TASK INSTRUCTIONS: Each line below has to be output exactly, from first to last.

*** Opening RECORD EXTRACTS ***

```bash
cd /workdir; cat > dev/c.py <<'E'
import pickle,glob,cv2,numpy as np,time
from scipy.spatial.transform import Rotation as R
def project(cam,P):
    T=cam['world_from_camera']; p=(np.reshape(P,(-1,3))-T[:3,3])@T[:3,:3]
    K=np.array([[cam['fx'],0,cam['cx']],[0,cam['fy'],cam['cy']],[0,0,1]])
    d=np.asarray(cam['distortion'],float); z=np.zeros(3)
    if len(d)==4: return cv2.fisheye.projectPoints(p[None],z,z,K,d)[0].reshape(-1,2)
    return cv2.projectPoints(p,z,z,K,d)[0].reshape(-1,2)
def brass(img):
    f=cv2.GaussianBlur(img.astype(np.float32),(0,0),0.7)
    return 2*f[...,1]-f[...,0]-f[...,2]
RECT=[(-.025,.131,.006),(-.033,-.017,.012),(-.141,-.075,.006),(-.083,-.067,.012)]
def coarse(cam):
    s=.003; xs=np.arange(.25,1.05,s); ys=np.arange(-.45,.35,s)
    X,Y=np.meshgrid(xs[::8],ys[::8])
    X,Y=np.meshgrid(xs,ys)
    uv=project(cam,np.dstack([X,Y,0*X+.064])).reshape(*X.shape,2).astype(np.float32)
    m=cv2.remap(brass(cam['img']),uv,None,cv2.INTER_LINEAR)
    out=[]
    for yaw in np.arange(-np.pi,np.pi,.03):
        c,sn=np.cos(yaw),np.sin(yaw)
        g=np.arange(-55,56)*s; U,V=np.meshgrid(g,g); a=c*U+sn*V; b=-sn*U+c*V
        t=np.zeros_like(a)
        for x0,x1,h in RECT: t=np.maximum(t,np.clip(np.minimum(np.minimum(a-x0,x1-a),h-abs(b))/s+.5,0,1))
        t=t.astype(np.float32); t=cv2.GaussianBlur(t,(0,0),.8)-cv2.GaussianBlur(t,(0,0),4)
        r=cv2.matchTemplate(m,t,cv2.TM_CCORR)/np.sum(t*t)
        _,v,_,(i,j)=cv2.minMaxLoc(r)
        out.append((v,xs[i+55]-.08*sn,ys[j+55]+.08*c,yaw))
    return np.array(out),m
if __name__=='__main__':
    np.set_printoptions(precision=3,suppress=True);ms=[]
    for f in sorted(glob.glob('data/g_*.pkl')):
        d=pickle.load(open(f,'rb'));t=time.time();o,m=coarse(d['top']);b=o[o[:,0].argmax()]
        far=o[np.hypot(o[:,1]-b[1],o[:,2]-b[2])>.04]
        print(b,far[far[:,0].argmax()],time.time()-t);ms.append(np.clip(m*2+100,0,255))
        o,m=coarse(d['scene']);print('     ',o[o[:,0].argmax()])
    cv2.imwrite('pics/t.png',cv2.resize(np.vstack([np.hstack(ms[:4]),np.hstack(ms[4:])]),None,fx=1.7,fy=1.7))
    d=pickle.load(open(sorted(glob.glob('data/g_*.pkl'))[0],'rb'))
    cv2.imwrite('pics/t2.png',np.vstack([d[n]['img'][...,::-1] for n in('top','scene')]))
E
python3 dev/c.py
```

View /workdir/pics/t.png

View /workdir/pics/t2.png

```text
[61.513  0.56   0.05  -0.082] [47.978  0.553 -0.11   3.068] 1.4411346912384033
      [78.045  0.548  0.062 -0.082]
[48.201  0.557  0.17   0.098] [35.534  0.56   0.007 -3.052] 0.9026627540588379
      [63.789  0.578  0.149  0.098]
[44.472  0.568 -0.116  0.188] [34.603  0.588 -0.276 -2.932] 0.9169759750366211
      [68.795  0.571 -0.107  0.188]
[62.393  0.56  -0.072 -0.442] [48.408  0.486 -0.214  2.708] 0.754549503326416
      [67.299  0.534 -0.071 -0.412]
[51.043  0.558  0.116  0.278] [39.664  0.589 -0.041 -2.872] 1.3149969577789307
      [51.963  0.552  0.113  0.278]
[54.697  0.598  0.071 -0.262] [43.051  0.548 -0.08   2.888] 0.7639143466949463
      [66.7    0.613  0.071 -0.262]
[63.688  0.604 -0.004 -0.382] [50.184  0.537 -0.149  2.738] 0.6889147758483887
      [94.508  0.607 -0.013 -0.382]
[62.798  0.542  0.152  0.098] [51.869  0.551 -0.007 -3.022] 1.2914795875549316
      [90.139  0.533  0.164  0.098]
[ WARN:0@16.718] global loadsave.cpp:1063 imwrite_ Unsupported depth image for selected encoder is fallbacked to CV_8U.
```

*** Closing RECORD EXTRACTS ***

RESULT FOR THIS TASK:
```bash
cd /workdir; cat > dev/c.py <<'E'
import pickle,glob,cv2,numpy as np,time
from scipy.spatial.transform import Rotation as R
def project(cam,P):
    T=cam['world_from_camera']; p=(np.reshape(P,(-1,3))-T[:3,3])@T[:3,:3]
    K=np.array([[cam['fx'],0,cam['cx']],[0,cam['fy'],cam['cy']],[0,0,1]])
    d=np.asarray(cam['distortion'],float); z=np.zeros(3)
    if len(d)==4: return cv2.fisheye.projectPoints(p[None],z,z,K,d)[0].reshape(-1,2)
    return cv2.projectPoints(p,z,z,K,d)[0].reshape(-1,2)
def brass(img):
    f=cv2.GaussianBlur(img.astype(np.float32),(0,0),0.7)
    return 2*f[...,1]-f[...,0]-f[...,2]
RECT=[(-.025,.131,.006),(-.033,-.017,.012),(-.141,-.075,.006),(-.083,-.067,.012)]
def coarse(cam):
    s=.003; xs=np.arange(.25,1.05,s); ys=np.arange(-.45,.35,s)
    X,Y=np.meshgrid(xs[::8],ys[::8])
    X,Y=np.meshgrid(xs,ys)
    uv=project(cam,np.dstack([X,Y,0*X+.064])).reshape(*X.shape,2).astype(np.float32)
    m=cv2.remap(brass(cam['img']),uv,None,cv2.INTER_LINEAR)
    out=[]
    for yaw in np.arange(-np.pi,np.pi,.03):
        c,sn=np.cos(yaw),np.sin(yaw)
        g=np.arange(-55,56)*s; U,V=np.meshgrid(g,g); a=c*U+sn*V; b=-sn*U+c*V
        t=np.zeros_like(a)
        for x0,x1,h in RECT: t=np.maximum(t,np.clip(np.minimum(np.minimum(a-x0,x1-a),h-abs(b))/s+.5,0,1))
        t=t.astype(np.float32); t=cv2.GaussianBlur(t,(0,0),.8)-cv2.GaussianBlur(t,(0,0),4)
        r=cv2.matchTemplate(m,t,cv2.TM_CCORR)/np.sum(t*t)
        _,v,_,(i,j)=cv2.minMaxLoc(r)
        out.append((v,xs[i+55]-.08*sn,ys[j+55]+.08*c,yaw))
    return np.array(out),m
if __name__=='__main__':
    np.set_printoptions(precision=3,suppress=True);ms=[]
    for f in sorted(glob.glob('data/g_*.pkl')):
        d=pickle.load(open(f,'rb'));t=time.time();o,m=coarse(d['top']);b=o[o[:,0].argmax()]
        far=o[np.hypot(o[:,1]-b[1],o[:,2]-b[2])>.04]
        print(b,far[far[:,0].argmax()],time.time()-t);ms.append(np.clip(m*2+100,0,255))
        o,m=coarse(d['scene']);print('     ',o[o[:,0].argmax()])
    cv2.imwrite('pics/t.png',cv2.resize(np.vstack([np.hstack(ms[:4]),np.hstack(ms[4:])]),None,fx=1.7,fy=1.7))
    d=pickle.load(open(sorted(glob.glob('data/g_*.pkl'))[0],'rb'))
    cv2.imwrite('pics/t2.png',np.vstack([d[n]['img'][...,::-1] for n in('top','scene')]))
E
python3 dev/c.py
```

View /workdir/pics/t.png

View /workdir/pics/t2.png

```text
[61.513  0.56   0.05  -0.082] [47.978  0.553 -0.11   3.068] 1.4411346912384033
      [78.045  0.548  0.062 -0.082]
[48.201  0.557  0.17   0.098] [35.534  0.56   0.007 -3.052] 0.9026627540588379
      [63.789  0.578  0.149  0.098]
[44.472  0.568 -0.116  0.188] [34.603  0.588 -0.276 -2.932] 0.9169759750366211
      [68.795  0.571 -0.107  0.188]
[62.393  0.56  -0.072 -0.442] [48.408  0.486 -0.214  2.708] 0.754549503326416
      [67.299  0.534 -0.071 -0.412]
[51.043  0.558  0.116  0.278] [39.664  0.589 -0.041 -2.872] 1.3149969577789307
      [51.963  0.552  0.113  0.278]
[54.697  0.598  0.071 -0.262] [43.051  0.548 -0.08   2.888] 0.7639143466949463
      [66.7    0.613  0.071 -0.262]
[63.688  0.604 -0.004 -0.382] [50.184  0.537 -0.149  2.738] 0.6889147758483887
      [94.508  0.607 -0.013 -0.382]
[62.798  0.542  0.152  0.098] [51.869  0.551 -0.007 -3.022] 1.2914795875549316
      [90.139  0.533  0.164  0.098]
[ WARN:0@16.718] global loadsave.cpp:1063 imwrite_ Unsupported depth image for selected encoder is fallbacked to CV_8U.
```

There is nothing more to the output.